1. BCE desenha a nova arquitetura dos pagamentos europeus

O Eurosystem publicou uma nova estratégia abrangente que coloca o euro digital, a tokenização de depósitos e as stablecoins reguladas sob o mesmo teto operacional. O objetivo é entregar a solução de liquidação em moeda de banco central (Pontes) até ao fim do T3 2026.

💡 Porque importa A discussão saiu da inovação tática para a soberania estratégica. Para bancos e infraestruturas, o calendário de 2026 força a decisão sobre onde alocar capital: no suporte ao novo “core” do BCE ou na defesa de esquemas privados.

☕ Conversa de café Quando o BCE mete tokenização e stablecoins no mesmo slide, a dúvida já não é se o sistema muda, mas quem fica com a custódia da relação.


2. Private Credit: Tesouro dos EUA aperta vigilância via seguradoras

O Secretário do Tesouro, Scott Bessent, anunciou reuniões com reguladores de seguros para monitorizar a exposição ao crédito privado. Com cerca de 35% dos ativos das seguradoras de vida dos EUA neste mercado, a preocupação é a opacidade das avaliações e o risco de contágio ao sistema regulado.

💡 Porque importa O mandato aqui é “anti-contágio”. Se as perdas no crédito privado corroerem a solvência das seguradoras, o impacto bate nas pensões e na poupança de retalho. É um risco de erosão lenta, difícil de detetar em tempo real.

☕ Conversa de café O crédito privado foi a solução de liquidez pós-2008. Agora os reguladores tentam perceber se não é o problema de 2026.

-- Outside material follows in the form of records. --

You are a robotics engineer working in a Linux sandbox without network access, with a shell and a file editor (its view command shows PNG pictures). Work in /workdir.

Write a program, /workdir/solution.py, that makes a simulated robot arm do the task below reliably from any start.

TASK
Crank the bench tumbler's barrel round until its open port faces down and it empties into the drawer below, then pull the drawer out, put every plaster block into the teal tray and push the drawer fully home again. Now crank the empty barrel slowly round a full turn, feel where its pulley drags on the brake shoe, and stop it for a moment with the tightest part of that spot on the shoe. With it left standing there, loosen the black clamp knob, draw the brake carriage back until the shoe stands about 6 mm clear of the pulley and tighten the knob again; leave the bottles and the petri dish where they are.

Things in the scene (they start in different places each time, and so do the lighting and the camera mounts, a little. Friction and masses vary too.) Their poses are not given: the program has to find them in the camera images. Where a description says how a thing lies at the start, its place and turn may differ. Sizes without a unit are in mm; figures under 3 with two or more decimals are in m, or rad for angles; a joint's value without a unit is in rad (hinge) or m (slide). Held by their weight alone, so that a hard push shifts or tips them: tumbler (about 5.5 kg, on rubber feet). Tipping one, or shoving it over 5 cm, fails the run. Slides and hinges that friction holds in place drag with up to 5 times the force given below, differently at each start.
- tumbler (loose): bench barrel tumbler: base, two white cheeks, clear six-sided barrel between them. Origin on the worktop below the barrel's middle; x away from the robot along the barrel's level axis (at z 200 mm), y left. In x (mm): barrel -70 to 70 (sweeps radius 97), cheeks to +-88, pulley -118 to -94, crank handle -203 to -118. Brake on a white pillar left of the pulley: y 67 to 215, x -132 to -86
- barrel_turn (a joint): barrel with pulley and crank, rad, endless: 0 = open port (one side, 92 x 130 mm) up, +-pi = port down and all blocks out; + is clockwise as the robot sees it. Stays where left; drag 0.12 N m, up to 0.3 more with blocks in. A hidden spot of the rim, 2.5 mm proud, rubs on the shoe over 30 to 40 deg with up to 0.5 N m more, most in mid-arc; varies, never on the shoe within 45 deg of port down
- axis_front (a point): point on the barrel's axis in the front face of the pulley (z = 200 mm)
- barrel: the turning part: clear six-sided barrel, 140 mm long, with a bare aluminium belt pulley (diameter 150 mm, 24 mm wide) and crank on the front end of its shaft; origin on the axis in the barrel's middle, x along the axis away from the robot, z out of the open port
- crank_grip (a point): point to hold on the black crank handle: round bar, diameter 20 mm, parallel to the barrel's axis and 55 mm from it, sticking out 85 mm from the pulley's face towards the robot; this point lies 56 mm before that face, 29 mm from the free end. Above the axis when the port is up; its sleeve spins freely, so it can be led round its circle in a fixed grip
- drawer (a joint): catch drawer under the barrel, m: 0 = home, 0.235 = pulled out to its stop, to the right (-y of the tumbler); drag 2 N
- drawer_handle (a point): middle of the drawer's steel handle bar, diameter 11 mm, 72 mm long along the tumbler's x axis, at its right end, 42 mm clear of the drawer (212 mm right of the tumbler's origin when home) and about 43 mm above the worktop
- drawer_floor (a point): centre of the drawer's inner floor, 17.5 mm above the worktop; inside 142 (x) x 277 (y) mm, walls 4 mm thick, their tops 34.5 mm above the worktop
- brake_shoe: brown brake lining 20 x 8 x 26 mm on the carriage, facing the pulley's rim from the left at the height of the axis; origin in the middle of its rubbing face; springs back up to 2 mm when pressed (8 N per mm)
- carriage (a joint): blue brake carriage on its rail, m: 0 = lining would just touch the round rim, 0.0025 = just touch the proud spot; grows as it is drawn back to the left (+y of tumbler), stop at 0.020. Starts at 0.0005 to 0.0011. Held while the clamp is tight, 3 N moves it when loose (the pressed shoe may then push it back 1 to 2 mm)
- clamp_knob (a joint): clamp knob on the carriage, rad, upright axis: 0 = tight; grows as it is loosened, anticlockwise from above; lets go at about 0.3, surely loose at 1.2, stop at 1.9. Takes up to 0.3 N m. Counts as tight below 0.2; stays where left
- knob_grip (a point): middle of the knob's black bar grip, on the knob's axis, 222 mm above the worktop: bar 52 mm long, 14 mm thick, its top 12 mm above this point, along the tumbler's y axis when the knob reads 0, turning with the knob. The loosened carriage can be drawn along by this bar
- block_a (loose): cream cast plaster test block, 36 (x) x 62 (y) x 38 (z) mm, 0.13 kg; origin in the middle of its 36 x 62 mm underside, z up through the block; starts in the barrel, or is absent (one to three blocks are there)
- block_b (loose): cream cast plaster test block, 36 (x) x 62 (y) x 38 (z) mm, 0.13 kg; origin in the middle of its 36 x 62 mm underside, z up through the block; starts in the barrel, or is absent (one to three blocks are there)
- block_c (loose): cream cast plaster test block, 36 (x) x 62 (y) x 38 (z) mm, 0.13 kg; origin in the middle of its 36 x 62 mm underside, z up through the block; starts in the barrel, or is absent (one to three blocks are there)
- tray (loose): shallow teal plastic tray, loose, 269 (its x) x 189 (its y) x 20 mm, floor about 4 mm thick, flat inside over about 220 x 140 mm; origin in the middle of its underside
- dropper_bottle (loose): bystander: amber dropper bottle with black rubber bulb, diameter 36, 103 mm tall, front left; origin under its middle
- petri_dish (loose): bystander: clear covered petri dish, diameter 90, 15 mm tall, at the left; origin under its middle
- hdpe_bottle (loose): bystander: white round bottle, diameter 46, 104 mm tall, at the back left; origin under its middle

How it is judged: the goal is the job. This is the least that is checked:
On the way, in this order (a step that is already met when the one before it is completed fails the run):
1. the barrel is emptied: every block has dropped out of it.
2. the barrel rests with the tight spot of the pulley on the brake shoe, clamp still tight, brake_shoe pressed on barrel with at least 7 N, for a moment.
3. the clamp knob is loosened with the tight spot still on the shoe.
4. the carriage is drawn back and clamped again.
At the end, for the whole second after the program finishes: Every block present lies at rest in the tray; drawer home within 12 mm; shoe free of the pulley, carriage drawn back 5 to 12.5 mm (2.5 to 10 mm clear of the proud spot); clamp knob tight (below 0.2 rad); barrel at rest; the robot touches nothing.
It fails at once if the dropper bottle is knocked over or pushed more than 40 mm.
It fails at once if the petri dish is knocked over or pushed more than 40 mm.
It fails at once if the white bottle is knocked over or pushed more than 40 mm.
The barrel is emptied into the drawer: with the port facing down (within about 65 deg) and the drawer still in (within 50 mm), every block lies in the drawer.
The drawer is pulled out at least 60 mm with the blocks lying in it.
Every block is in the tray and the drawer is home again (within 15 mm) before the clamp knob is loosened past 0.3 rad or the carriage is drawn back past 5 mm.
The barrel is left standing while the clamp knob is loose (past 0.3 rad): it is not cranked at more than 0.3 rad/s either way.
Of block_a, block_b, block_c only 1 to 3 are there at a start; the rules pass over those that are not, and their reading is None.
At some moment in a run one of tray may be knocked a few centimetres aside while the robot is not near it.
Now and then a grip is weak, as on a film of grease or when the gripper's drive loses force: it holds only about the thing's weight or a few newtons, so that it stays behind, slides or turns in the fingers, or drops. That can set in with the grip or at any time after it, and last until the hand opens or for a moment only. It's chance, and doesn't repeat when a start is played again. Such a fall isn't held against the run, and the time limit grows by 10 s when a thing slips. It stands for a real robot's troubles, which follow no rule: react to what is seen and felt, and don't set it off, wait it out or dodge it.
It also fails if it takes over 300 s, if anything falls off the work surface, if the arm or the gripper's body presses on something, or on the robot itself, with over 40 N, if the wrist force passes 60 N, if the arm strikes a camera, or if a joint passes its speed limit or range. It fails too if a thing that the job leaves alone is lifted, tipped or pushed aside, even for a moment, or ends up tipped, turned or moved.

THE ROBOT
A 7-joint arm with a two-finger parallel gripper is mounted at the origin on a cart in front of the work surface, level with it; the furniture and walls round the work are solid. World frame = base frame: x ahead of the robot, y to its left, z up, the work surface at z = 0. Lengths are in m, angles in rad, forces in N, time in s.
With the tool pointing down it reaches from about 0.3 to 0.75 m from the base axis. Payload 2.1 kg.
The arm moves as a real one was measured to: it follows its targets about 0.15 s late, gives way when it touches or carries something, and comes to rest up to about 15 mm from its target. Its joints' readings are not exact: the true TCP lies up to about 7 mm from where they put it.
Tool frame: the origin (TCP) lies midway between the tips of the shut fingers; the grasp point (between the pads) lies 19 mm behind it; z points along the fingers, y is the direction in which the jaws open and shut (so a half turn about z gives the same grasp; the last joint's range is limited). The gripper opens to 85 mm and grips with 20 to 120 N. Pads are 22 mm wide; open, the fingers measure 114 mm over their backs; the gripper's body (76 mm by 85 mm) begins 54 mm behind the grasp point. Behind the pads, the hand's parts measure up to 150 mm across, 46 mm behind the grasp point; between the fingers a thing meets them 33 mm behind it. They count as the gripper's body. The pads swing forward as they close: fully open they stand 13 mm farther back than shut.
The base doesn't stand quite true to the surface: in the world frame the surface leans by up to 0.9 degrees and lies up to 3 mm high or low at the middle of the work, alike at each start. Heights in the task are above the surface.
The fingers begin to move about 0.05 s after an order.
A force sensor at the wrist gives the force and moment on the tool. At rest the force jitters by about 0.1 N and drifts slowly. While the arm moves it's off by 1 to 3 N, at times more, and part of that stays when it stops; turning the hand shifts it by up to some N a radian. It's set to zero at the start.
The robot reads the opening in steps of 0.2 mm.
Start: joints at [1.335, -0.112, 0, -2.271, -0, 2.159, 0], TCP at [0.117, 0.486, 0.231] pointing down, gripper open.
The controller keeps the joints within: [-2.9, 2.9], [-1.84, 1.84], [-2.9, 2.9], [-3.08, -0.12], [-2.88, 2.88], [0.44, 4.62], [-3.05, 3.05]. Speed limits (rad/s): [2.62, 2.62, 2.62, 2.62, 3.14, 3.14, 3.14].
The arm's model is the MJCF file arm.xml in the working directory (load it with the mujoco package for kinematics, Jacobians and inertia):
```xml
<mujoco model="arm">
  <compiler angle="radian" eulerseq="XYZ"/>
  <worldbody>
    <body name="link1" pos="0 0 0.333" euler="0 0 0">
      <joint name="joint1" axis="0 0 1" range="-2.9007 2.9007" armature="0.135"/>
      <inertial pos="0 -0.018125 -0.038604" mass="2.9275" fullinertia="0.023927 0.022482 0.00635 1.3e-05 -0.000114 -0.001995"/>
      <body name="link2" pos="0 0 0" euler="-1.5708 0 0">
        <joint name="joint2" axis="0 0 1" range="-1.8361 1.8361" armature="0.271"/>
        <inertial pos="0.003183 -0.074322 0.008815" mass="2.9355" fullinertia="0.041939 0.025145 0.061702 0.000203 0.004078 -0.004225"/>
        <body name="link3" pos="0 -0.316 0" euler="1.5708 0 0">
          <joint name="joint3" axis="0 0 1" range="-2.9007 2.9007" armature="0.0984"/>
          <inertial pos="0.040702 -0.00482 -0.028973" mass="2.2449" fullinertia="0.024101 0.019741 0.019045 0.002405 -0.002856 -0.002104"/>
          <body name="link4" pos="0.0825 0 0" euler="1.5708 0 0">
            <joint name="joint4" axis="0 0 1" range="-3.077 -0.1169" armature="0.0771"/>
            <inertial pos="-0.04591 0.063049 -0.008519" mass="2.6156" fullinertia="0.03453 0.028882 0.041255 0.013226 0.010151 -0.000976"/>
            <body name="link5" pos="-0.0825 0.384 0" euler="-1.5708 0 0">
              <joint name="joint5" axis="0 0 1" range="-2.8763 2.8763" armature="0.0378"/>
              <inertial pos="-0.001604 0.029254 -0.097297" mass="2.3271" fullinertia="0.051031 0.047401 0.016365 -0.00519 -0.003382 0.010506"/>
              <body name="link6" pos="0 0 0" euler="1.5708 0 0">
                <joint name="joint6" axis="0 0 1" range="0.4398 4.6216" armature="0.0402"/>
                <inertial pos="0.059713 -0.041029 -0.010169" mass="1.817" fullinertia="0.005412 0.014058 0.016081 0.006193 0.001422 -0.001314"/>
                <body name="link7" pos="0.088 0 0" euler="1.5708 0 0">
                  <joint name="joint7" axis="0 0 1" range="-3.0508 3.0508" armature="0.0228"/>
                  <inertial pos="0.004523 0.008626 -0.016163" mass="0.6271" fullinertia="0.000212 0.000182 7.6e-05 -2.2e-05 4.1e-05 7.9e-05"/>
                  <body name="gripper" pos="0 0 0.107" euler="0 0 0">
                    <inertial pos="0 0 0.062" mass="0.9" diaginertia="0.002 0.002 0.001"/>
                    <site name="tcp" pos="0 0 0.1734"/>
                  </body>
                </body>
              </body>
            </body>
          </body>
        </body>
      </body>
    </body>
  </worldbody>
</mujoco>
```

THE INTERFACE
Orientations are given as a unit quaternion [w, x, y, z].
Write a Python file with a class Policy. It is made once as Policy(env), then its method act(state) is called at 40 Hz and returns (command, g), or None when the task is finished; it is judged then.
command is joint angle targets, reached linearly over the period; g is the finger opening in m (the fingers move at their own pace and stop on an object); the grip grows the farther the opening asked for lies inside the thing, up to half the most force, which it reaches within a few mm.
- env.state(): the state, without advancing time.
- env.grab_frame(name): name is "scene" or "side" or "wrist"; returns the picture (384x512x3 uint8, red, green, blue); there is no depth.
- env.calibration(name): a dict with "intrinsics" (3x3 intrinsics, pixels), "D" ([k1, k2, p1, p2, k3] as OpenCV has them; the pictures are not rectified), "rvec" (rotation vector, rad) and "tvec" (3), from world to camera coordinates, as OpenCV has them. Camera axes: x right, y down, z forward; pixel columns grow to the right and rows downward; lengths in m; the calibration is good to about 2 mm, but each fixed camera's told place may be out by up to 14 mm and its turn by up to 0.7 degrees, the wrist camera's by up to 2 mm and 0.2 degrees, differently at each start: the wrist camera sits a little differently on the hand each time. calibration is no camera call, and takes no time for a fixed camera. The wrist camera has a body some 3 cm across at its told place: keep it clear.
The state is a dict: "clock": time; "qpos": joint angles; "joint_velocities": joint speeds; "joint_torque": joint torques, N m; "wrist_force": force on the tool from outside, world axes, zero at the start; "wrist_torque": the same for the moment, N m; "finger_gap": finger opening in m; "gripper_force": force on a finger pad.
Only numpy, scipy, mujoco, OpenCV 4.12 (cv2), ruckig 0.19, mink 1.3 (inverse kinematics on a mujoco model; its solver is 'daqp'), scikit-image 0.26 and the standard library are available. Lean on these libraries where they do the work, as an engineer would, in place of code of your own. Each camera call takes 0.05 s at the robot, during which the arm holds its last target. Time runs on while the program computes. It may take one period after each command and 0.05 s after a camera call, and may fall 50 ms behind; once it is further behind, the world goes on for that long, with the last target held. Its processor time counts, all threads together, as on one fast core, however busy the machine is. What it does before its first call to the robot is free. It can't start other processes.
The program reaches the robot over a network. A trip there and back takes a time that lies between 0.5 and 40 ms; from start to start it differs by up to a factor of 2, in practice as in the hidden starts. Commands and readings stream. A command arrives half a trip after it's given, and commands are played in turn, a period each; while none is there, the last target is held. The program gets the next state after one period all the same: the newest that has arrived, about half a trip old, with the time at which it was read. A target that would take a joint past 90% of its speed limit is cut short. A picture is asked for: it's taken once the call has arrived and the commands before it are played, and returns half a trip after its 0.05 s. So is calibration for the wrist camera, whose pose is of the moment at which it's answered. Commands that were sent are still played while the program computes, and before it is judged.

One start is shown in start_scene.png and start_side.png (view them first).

3. Supervisão acelera aprovação de modelos internos de risco

O BCE vai permitir que os bancos implementem alterações materiais aos modelos internos de risco de crédito (RWA) logo após o pedido, a partir de outubro de 2026. A avaliação passa de ex-ante para ex-post, focando inspeções apenas em casos de comportamento atípico ou alto risco.

💡 Porque importa Menos carga administrativa e mais previsibilidade no capital. Os bancos ganham agilidade para ajustar modelos ao novo ambiente macro, mas a responsabilidade do controlo interno sobe de tom.

☕ Conversa de café O BCE está a dar corda aos bancos nos modelos internos. Resta saber quem a usa para acelerar e quem se vai enredar nela.